An iPad Air or later provides the foundation of a network for Web streaming, family communications and business telephony.  An iPad Pro supports screen notes and enough features to dispel any doubts as to its capabilities vs ‘smart displays’ alone. Why would Apple cannibalize iPad sales by bringing out another Trojan – when it already has a device for the ages that can pair with any speaker to use it as its own, with Alexa and Google at the ready and multiplying?

Indeed, a Digitimes report had a 9.7″ iPad coming for just $259, which hasn’t happened ($299 at Best Buy) but does place the established 9.7″ form factor alongside the “smart display” Trojans of Amazon and Google, cementing the iPad as the obvious option.

The tech giants will each fail in their quest for single-handed rule of the smart home with “curated” Trojan displays. Apple already has that game won, with Web access, computing power, and broad utility.

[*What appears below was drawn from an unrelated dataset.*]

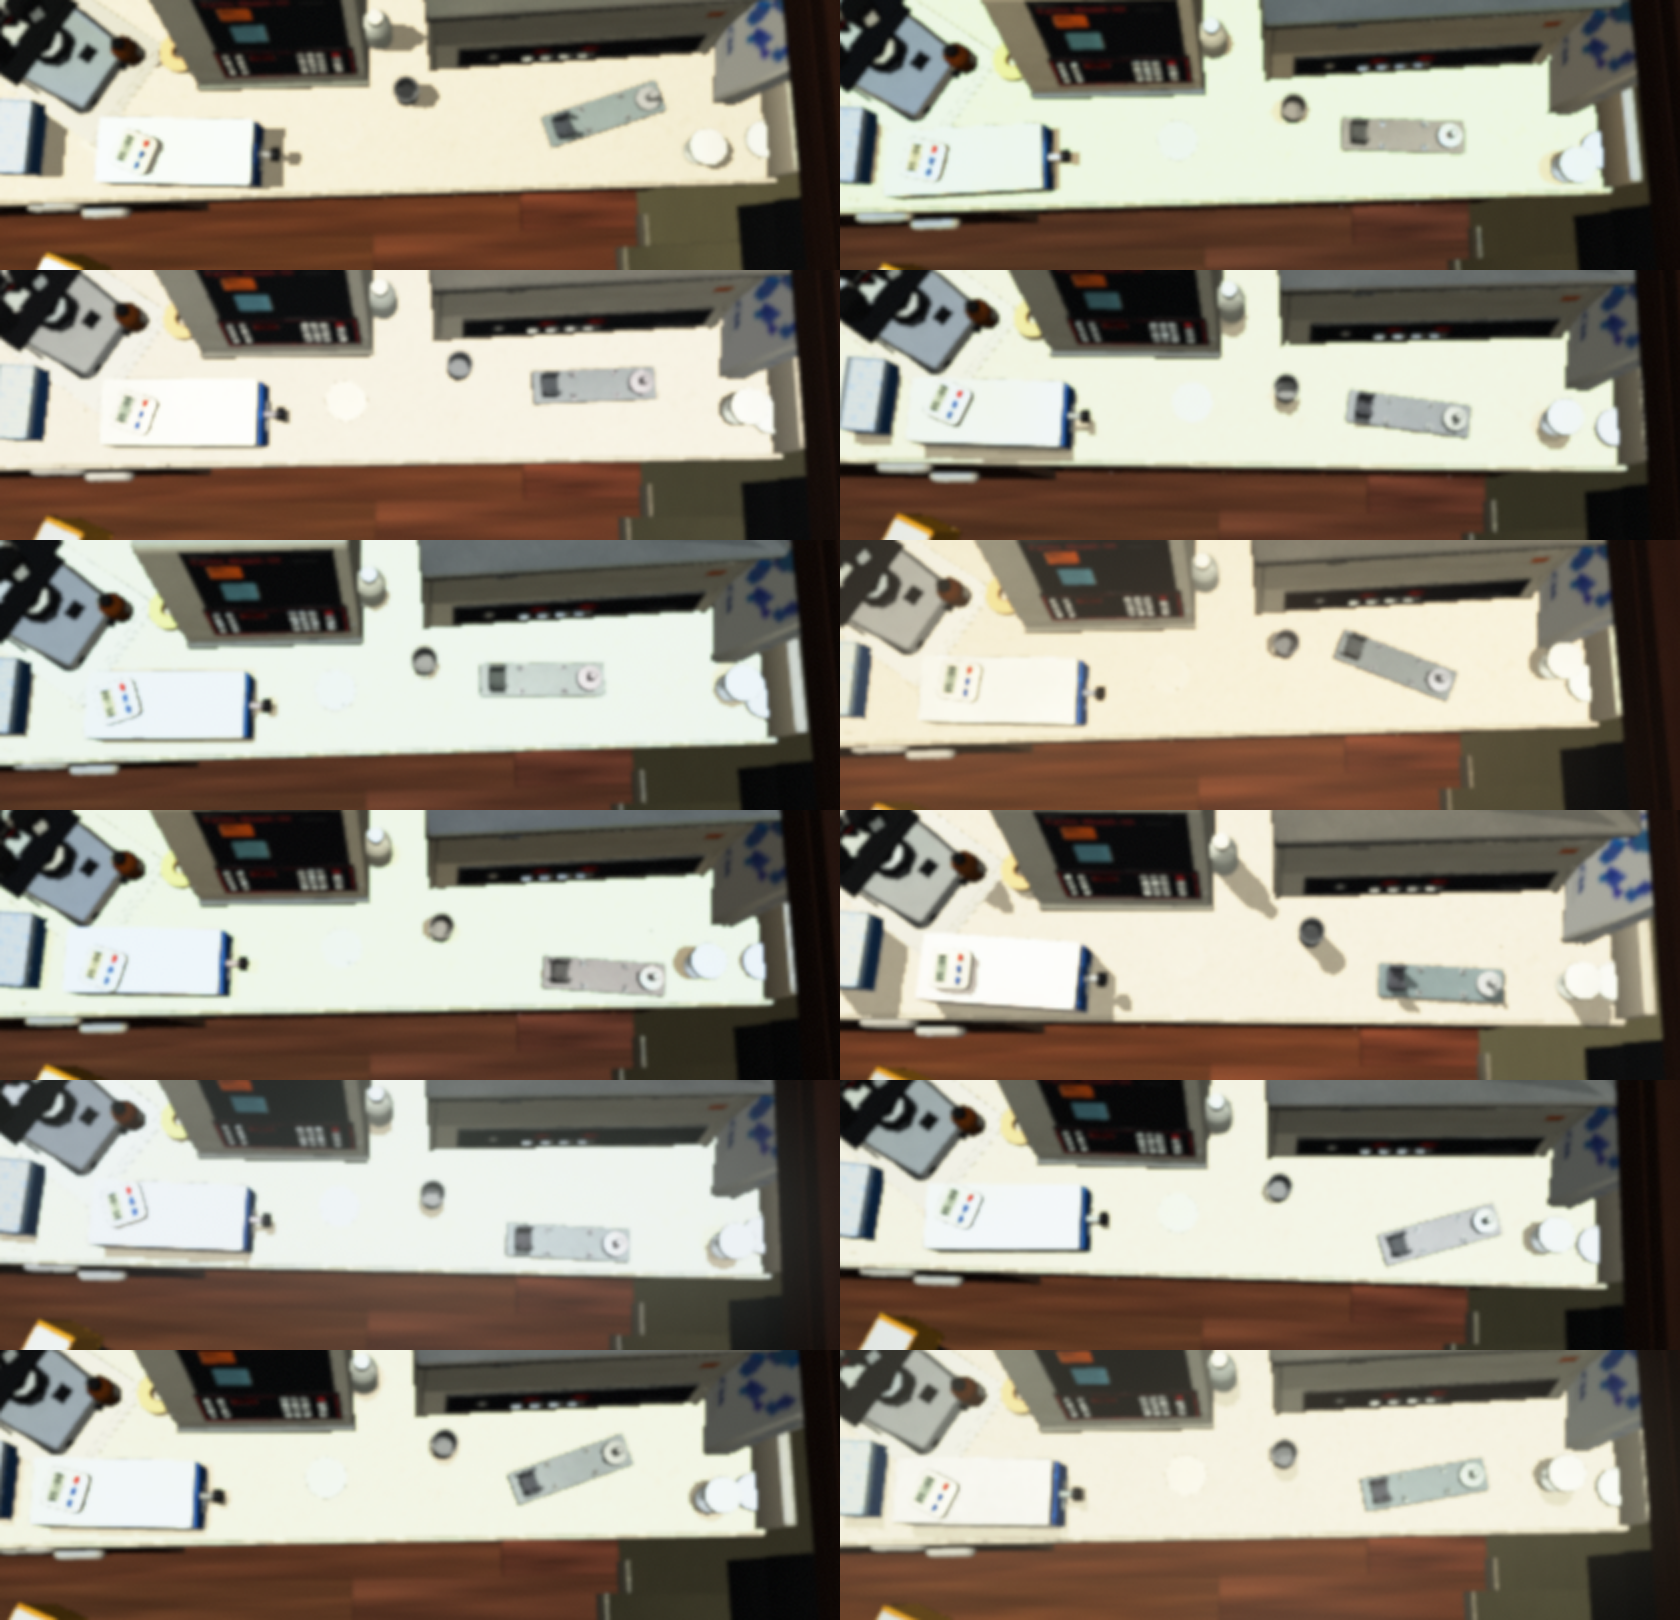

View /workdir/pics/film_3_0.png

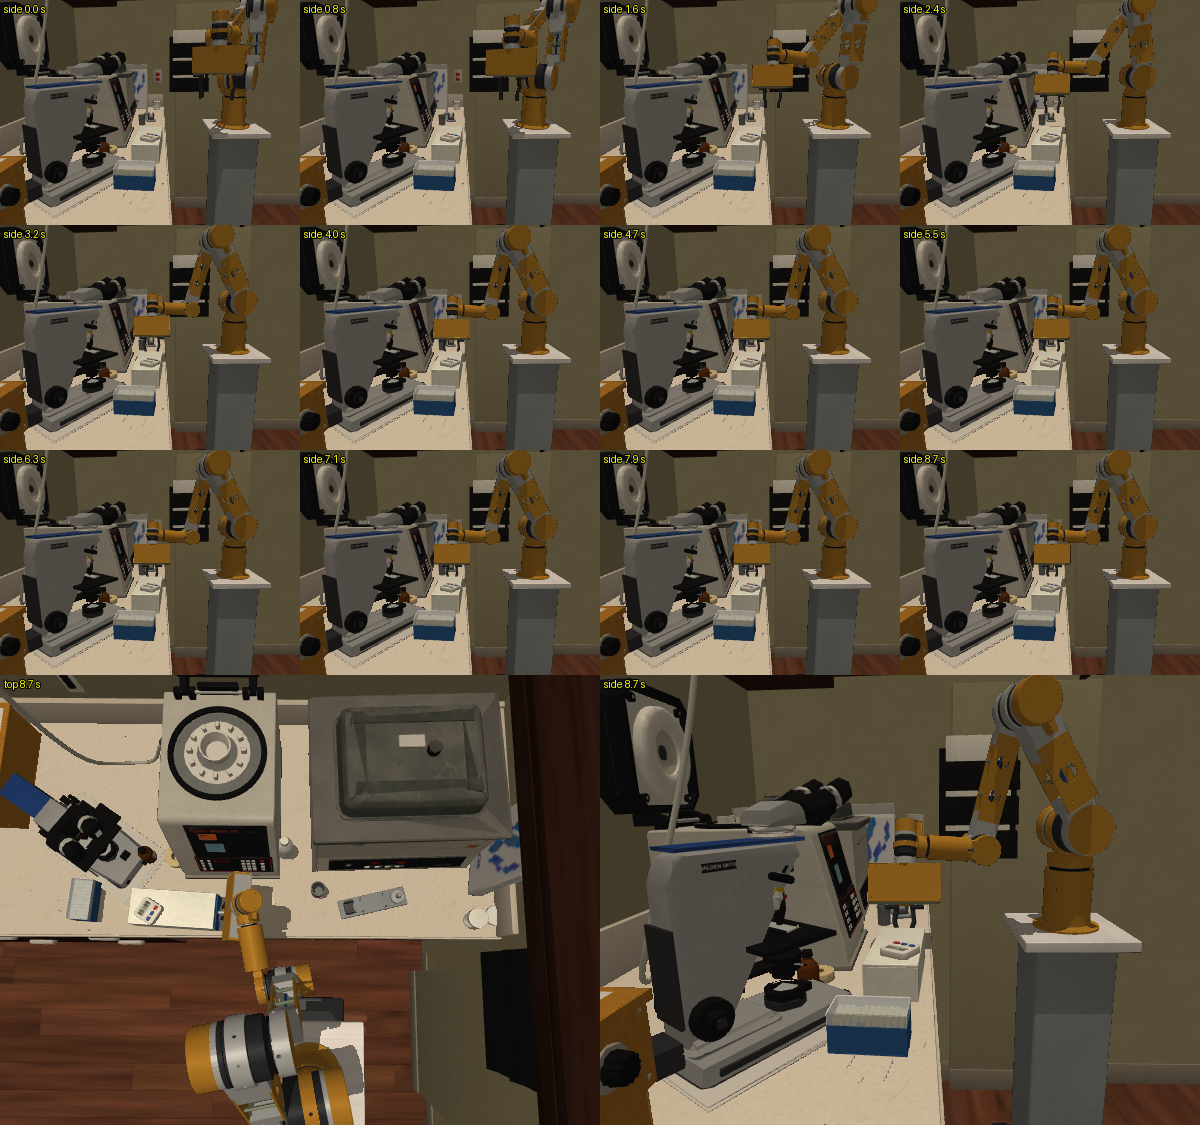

At the same time, Alexa/Echo is so pervasive and capable at multiple levels that it is fair to accept either the Google Home or the Echo as the natural mate for iPads.

Most home innovation will devolve to be peripheral build-out, because of that super-smart iPad in the kitchen. Facebook has come after this niche with a 10-15″ kitchen device called the “Portal”. hello?

They should look carefully at their hands first, this game has a wild card that many of the players already hold.

All will face the iPad’s deep smarts and numbers, and the striking quality of smart Bluetooth speakers for clean sound. Perhaps most disconcerting for Apple is the easy grace the iPad and Alexa have together. Look for those ecosystem walls to come down, and smart home connectivity standards to find acceptance. The kitchen will rule the roost, regardless.

UPDATE :  Amazon announced that the Echo speakers (only) will support Apple Music.